TLS 1.3 introduced an optional feature called 0-RTT (zero round trip time) that lets a client send application data in the very first message, before the handshake completes. The data arrives at the server with zero round trips of latency.
Think of it like a regular at a coffee shop. They walk in and the barista already knows their order. “The usual?” The coffee starts brewing before the customer even reaches the counter. That’s 0-RTT. The server starts processing the request before the handshake is finished, because it recognizes the client from a previous visit.
If the client has a PSK from a previous session, it can encrypt application data using keys derived from that PSK and include it in the ClientHello. The server decrypts it immediately.
sequenceDiagram
participant C as Client
participant S as Server
C->>S: ClientHello + PSK + key_share + early_data (encrypted HTTP request!)
S->>S: Decrypt early data using PSK
S->>S: Process the HTTP request
S->>C: ServerHello + key_share + Finished
S->>C: HTTP Response (encrypted with full session keys)
C->>S: Finished
The client’s HTTP request arrives with the very first packet. No waiting for the handshake to complete. For repeat visitors to a website, this means the page starts loading immediately.
0-RTT has a fundamental security weakness: replay attacks.
Imagine someone records the regular customer walking into the coffee shop and saying “the usual.” They play that recording back the next day. The barista hears “the usual” and makes another coffee. The customer gets charged twice.
An attacker who captures the ClientHello with early data can replay it. They send the exact same ClientHello to the server again. The server decrypts the early data and processes it again.

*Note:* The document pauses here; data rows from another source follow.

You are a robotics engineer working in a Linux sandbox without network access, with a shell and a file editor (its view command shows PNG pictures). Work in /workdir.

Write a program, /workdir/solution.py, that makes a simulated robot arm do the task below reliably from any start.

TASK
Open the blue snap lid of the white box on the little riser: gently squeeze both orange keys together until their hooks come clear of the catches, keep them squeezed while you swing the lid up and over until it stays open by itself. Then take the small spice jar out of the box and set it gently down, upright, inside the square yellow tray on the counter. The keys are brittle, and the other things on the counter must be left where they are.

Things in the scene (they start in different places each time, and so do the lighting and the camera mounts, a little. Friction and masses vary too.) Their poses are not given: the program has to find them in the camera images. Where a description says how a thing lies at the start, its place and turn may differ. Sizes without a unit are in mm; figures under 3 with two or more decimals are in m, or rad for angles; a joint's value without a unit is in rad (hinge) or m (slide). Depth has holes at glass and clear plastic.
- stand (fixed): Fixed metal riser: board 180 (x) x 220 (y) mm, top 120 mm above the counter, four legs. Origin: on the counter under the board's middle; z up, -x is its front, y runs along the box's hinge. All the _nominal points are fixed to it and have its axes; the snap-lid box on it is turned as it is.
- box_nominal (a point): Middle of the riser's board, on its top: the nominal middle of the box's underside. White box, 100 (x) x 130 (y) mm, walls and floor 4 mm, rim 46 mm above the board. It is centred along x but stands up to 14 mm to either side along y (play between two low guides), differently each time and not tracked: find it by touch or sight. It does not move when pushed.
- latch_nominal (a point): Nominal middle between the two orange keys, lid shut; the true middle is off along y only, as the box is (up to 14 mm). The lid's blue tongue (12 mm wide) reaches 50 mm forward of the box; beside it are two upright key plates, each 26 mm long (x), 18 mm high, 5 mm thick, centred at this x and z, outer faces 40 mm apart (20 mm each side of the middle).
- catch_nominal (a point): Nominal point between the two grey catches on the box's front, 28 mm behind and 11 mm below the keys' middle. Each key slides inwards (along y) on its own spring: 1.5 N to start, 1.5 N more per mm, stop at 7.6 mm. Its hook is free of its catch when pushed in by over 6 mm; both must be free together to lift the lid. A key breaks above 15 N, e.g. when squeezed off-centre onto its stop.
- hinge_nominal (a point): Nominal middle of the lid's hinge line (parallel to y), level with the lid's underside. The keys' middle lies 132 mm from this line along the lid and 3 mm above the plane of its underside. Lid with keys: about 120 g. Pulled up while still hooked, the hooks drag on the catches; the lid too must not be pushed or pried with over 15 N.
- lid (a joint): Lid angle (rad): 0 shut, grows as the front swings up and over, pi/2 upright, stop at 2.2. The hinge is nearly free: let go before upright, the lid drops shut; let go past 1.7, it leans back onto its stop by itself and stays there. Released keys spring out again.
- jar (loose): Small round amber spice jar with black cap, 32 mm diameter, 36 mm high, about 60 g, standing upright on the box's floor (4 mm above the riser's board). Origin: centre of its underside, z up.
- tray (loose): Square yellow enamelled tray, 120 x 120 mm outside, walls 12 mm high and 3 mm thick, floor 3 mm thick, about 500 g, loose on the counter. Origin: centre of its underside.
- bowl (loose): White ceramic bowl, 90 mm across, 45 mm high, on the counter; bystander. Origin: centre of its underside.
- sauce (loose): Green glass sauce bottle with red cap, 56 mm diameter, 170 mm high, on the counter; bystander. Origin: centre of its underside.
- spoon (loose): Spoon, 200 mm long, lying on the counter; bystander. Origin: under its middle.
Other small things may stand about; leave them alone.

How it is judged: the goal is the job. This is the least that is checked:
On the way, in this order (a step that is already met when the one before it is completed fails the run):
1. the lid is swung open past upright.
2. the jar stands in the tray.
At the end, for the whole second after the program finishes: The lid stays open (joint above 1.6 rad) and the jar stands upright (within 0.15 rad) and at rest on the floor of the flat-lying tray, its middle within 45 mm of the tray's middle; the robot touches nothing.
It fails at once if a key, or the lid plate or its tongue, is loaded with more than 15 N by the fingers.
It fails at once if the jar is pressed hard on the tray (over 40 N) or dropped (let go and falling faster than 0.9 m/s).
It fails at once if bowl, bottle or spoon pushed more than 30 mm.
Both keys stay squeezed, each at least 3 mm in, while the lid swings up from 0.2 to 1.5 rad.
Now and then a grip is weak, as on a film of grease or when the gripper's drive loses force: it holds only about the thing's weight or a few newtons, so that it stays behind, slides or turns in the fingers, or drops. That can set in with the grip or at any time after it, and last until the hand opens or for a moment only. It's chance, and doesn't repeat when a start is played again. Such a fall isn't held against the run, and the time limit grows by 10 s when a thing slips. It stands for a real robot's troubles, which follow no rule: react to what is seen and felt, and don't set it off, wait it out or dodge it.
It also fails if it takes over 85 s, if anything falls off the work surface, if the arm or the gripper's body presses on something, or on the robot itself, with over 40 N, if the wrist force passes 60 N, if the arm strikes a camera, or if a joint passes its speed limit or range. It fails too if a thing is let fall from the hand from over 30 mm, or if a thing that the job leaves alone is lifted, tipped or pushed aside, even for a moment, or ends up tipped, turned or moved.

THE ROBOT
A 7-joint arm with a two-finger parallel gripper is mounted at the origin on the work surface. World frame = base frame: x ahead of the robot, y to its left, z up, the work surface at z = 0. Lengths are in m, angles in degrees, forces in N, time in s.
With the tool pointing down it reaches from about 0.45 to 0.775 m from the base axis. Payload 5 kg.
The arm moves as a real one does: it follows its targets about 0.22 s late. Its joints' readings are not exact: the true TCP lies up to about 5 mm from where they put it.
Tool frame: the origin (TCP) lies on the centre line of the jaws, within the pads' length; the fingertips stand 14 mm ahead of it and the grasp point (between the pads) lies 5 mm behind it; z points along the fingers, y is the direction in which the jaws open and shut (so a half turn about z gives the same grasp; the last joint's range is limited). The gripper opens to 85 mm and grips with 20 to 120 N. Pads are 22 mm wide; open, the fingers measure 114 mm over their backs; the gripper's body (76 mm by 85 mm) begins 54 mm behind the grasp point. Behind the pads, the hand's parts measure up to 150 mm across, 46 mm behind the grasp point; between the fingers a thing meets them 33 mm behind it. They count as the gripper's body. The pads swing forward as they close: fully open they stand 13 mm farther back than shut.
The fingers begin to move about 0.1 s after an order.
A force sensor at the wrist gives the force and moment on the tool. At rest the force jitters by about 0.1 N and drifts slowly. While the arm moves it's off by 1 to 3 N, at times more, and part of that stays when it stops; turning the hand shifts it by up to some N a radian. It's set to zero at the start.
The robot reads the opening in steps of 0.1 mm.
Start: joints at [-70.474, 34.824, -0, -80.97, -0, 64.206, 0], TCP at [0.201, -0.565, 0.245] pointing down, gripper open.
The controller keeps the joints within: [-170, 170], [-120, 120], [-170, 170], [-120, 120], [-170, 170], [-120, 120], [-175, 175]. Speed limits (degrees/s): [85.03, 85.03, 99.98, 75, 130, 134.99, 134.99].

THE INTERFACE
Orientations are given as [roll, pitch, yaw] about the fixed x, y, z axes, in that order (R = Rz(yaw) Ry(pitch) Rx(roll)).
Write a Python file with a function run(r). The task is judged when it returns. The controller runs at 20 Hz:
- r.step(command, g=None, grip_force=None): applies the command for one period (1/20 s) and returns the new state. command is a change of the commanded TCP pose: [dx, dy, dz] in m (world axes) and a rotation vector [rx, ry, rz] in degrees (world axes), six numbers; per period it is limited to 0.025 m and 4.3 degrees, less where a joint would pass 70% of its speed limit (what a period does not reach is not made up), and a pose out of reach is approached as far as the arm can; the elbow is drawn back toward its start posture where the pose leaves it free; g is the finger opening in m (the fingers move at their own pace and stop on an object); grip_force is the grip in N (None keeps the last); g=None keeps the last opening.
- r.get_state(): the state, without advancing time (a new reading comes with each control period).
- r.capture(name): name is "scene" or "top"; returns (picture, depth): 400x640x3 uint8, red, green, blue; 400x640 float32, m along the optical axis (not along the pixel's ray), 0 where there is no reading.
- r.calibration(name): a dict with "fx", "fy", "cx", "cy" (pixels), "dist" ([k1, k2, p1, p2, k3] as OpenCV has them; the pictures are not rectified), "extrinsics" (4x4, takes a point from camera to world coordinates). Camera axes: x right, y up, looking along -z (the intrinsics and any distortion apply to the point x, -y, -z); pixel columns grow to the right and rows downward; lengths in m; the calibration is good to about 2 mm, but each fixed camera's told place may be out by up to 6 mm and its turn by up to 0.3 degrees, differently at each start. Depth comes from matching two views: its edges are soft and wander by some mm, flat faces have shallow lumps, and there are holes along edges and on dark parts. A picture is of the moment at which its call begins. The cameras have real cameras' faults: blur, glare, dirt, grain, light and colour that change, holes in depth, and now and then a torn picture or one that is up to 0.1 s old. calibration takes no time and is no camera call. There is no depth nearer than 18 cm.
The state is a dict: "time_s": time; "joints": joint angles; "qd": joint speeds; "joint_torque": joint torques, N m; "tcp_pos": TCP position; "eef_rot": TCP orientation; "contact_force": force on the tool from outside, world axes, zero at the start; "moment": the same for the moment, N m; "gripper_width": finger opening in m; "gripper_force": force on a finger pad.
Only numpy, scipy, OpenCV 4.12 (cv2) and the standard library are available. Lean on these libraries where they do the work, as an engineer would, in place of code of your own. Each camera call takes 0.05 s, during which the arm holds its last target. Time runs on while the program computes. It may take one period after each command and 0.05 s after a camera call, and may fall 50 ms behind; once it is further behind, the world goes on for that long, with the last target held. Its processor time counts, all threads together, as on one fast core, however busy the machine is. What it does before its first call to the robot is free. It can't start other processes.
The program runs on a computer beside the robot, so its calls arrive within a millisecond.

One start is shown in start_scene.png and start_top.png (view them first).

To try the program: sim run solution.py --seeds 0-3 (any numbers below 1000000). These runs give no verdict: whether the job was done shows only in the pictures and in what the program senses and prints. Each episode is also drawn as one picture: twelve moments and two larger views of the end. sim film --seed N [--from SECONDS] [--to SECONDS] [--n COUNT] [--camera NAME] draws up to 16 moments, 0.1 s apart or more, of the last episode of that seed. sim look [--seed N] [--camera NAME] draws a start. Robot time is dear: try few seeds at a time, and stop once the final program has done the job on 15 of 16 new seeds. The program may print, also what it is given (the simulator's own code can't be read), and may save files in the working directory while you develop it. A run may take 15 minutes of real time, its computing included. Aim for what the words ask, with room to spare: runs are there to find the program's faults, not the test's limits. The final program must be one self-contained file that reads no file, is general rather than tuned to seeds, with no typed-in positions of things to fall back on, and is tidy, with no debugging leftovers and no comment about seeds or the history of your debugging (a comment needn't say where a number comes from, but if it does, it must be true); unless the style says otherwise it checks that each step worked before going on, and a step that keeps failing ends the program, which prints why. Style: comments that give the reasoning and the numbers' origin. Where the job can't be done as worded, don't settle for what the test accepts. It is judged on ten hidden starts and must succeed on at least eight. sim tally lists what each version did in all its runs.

For idempotent requests (like GET /index.html), this is harmless. The server returns the same page twice. But for non-idempotent requests (like POST /transfer?amount=1000), a replay could cause the action to execute twice.
TLS itself cannot prevent this replay. The early data is encrypted with the PSK, and the replayed message is identical to the original. The server can’t distinguish them at the TLS layer.
Many deployments disable 0-RTT entirely because the replay risk is hard to mitigate correctly. The performance benefit is real but small (one round trip), and the security risk is significant for applications that aren’t carefully designed for it.